The museum building boom started in the late 19th century – New York’s Metropolitan Museum of Art was founded in 1870, the Art Institute of Chicago nine years later – and was a byproduct of the robber barons’ generosity and ego, a gift of gilt for the multitudes.
Tax laws favor rich folks transforming their private collections and their homes into charitable exercises, but deep pockets aren’t necessary to open a museum.
The Brown sisters created their collection at minimal cost, through years of effort, beginning at age 13. So far, they’ve completed 50 dioramas.
With family help, they bought a former girls’ orphanage dormitory in Gettysburg, where they live above the two-room museum. The required annual amusement license is $50.
Their largest expenses were making the building wheelchair-accessible and buying souvenirs (T-shirts, display domes for model cats) for the gift shelf.

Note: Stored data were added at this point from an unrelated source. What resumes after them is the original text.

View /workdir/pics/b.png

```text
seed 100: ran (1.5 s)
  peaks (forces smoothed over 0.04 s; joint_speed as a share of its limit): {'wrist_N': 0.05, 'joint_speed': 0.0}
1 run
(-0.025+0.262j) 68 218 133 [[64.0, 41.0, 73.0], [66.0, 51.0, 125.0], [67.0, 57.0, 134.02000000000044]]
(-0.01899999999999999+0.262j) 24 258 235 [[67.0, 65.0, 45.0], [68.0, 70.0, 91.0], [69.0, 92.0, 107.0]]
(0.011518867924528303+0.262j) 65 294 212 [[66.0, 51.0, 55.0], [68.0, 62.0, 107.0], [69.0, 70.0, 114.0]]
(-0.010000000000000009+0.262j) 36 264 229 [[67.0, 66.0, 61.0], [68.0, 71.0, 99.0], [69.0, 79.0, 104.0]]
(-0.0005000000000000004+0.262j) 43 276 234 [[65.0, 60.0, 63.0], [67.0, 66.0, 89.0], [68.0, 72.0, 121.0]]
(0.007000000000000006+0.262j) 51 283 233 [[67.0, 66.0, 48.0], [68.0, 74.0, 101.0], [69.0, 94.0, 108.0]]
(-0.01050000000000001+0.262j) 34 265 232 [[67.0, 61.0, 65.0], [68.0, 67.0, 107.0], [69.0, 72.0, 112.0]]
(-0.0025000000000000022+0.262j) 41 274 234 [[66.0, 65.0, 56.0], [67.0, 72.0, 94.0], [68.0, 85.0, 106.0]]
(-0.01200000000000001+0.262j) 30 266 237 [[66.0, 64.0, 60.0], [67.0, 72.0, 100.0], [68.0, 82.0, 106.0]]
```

Building an audience, however, can take time.
In February, the Browns hosted 45 adults (tickets $6.50) and 10 kids ($5). There were days when no one visited. The sisters will not get rich on this project, but they’re doing something they love.
The growth in museums is unlikely to stop, although a few do close, such as Washington’s Corcoran Gallery of Art and the National Museum of Crime and Punishment.
Some regional institutions in areas hard hit by the 2008 financial crisis, such as the Fresno Metropolitan Museum of Art & Science, have been shuttered because of a lack of funding. And small museums, “Innies” founded by “foamers,” close because of limited interest or the creators’ inability to continue.
In general, however, “we’re only going to have more” museums, Schwarzer says. As the baby boomers age, where is their stuff going to go?
“There’s the food truck phenomenon of museums,” she says, meaning not literally trucks – although, who knows, there may be some – but that anyone with enough pluck and enthusiasm can start a museum. “We have more stuff, the entrepreneurial drive and the freedom to play around.”
Despite the quiet winter, the Browns remain undaunted.
They hope that the summer, with the July anniversary of the battle, will bloom with visitors.
The sisters are working on the latest diorama, the Battle of Little Round Top, the second day of Gettysburg.
Rebecca creates Confederate soldiers, while Ruth constructs the Union forces.